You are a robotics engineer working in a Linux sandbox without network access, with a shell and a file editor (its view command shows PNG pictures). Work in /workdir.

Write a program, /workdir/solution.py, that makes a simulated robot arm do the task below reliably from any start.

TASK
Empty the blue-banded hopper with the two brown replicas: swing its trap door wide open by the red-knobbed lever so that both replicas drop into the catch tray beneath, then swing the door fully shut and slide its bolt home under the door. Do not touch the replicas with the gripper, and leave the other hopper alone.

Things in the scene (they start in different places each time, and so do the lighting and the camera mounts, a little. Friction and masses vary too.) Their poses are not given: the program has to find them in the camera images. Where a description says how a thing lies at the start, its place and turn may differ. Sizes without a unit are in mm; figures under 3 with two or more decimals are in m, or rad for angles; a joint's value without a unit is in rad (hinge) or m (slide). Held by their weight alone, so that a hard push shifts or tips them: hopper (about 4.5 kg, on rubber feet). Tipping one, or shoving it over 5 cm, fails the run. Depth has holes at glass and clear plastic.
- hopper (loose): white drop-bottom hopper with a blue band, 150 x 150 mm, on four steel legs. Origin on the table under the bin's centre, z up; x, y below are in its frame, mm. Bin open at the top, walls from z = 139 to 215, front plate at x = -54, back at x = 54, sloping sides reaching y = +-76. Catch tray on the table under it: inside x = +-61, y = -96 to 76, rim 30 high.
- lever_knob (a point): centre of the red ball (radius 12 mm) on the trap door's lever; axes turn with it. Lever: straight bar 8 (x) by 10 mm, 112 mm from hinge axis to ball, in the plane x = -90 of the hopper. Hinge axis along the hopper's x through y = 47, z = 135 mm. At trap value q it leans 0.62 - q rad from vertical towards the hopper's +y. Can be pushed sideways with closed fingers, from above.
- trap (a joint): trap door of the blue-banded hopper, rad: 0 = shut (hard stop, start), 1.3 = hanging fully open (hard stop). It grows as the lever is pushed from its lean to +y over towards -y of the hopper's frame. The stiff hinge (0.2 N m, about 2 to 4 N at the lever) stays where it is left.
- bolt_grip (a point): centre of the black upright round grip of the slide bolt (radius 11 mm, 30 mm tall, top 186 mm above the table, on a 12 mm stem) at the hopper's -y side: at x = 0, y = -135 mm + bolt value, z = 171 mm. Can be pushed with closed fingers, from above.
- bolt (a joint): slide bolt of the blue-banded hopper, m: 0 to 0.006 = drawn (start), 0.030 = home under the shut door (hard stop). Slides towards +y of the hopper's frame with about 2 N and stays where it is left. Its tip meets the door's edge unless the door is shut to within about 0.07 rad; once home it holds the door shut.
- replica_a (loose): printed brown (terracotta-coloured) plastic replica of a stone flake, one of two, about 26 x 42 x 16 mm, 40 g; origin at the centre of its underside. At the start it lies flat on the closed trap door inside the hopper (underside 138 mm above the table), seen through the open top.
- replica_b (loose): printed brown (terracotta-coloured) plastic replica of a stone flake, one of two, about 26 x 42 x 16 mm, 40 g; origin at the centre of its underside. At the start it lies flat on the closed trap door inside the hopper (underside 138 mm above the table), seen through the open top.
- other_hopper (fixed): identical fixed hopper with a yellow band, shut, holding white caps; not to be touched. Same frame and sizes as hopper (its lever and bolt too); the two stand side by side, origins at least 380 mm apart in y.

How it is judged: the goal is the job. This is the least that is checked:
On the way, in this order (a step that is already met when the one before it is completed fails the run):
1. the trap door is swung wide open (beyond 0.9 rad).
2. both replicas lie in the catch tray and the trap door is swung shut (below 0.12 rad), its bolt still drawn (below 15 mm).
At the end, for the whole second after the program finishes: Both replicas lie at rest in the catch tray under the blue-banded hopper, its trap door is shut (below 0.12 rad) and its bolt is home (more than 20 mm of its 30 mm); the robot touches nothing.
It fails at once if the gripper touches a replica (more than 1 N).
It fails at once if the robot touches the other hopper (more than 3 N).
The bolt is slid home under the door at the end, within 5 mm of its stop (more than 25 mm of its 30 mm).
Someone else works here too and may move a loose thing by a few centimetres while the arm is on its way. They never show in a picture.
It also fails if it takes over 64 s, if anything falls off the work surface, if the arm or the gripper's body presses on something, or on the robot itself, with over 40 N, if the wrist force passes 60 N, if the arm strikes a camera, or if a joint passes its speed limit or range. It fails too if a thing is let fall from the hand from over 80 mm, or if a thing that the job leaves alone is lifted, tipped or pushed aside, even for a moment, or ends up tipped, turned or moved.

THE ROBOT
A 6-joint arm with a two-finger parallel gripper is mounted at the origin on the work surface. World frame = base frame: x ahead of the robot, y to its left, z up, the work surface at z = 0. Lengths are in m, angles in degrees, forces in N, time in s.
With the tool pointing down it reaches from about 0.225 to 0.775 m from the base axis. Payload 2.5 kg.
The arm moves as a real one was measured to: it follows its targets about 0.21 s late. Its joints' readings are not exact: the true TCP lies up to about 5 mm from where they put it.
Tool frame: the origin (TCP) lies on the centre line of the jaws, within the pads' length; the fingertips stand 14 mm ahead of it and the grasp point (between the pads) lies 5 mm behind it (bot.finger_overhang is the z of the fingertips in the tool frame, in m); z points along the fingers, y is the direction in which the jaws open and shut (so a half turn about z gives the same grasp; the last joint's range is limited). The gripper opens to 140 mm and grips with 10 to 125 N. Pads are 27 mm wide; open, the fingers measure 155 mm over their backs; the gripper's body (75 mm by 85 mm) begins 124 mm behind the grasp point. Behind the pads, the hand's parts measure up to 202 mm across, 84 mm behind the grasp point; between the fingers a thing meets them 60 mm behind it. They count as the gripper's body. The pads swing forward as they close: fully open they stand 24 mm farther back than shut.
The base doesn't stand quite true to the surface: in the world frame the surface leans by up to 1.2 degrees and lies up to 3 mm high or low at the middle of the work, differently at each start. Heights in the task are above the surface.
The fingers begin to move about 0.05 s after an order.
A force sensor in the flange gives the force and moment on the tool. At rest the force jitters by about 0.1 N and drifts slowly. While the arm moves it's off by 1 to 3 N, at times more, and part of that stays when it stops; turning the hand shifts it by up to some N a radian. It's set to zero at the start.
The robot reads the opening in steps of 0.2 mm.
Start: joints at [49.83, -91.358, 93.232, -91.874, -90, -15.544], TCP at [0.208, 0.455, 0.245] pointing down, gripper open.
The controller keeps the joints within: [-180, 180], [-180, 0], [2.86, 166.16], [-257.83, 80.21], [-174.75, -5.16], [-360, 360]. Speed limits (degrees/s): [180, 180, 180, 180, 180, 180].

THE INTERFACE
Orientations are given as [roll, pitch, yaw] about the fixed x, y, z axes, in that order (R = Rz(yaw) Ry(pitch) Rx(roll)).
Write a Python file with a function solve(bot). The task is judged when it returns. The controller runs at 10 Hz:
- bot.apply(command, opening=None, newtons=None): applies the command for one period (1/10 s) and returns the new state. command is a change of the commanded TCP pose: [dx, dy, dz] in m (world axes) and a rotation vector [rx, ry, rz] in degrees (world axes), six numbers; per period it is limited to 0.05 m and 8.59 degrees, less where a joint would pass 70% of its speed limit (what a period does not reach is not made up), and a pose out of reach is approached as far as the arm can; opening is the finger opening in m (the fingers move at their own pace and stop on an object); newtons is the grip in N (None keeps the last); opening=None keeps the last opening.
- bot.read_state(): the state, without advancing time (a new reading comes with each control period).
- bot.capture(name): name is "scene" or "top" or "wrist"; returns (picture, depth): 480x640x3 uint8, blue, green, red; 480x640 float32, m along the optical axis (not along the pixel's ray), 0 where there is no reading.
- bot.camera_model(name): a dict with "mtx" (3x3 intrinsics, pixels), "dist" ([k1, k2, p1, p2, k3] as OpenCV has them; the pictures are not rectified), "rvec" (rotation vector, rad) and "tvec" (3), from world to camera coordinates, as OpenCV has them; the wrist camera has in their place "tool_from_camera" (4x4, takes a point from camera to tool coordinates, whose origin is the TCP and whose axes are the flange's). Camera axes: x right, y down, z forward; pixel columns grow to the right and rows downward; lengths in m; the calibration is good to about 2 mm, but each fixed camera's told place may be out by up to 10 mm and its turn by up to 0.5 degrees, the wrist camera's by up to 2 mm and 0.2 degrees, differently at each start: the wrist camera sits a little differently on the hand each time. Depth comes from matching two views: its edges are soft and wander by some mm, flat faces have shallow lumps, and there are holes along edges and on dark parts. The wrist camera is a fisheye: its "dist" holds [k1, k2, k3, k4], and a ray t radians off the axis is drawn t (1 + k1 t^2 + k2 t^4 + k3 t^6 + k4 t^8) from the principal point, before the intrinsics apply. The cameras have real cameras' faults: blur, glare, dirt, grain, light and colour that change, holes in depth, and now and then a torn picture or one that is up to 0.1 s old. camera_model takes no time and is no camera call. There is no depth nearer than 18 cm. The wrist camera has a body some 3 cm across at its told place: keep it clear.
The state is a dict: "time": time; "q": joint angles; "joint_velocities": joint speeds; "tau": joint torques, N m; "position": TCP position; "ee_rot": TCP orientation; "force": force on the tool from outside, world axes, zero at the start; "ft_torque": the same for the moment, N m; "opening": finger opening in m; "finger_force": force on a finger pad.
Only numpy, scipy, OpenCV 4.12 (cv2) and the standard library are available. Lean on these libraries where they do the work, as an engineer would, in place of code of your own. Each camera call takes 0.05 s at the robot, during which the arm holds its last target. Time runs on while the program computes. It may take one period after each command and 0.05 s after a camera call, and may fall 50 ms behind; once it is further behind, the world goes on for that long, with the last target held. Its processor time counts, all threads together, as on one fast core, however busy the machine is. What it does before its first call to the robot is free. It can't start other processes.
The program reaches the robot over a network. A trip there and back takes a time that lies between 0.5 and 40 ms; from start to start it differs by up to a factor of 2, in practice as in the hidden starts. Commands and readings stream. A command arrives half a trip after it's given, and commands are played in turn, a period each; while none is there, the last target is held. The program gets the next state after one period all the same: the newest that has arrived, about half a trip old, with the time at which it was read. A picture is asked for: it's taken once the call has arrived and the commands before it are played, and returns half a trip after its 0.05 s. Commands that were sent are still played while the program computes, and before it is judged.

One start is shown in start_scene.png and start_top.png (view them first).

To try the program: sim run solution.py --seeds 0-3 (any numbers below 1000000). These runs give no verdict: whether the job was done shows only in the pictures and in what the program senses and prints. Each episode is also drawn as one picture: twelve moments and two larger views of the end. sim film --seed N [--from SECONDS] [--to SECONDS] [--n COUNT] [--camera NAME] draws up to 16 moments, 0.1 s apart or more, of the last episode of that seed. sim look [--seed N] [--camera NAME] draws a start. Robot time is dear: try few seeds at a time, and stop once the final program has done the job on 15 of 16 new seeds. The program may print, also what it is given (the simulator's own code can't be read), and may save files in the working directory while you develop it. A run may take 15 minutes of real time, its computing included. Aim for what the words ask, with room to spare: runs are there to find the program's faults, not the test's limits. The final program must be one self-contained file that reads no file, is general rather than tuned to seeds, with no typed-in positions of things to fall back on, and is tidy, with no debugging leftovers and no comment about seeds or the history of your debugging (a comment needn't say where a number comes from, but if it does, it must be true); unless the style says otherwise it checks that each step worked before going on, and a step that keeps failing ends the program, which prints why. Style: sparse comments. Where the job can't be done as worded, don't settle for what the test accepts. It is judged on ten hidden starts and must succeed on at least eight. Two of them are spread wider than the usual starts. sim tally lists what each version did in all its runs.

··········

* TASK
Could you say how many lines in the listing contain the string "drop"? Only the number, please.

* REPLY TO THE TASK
2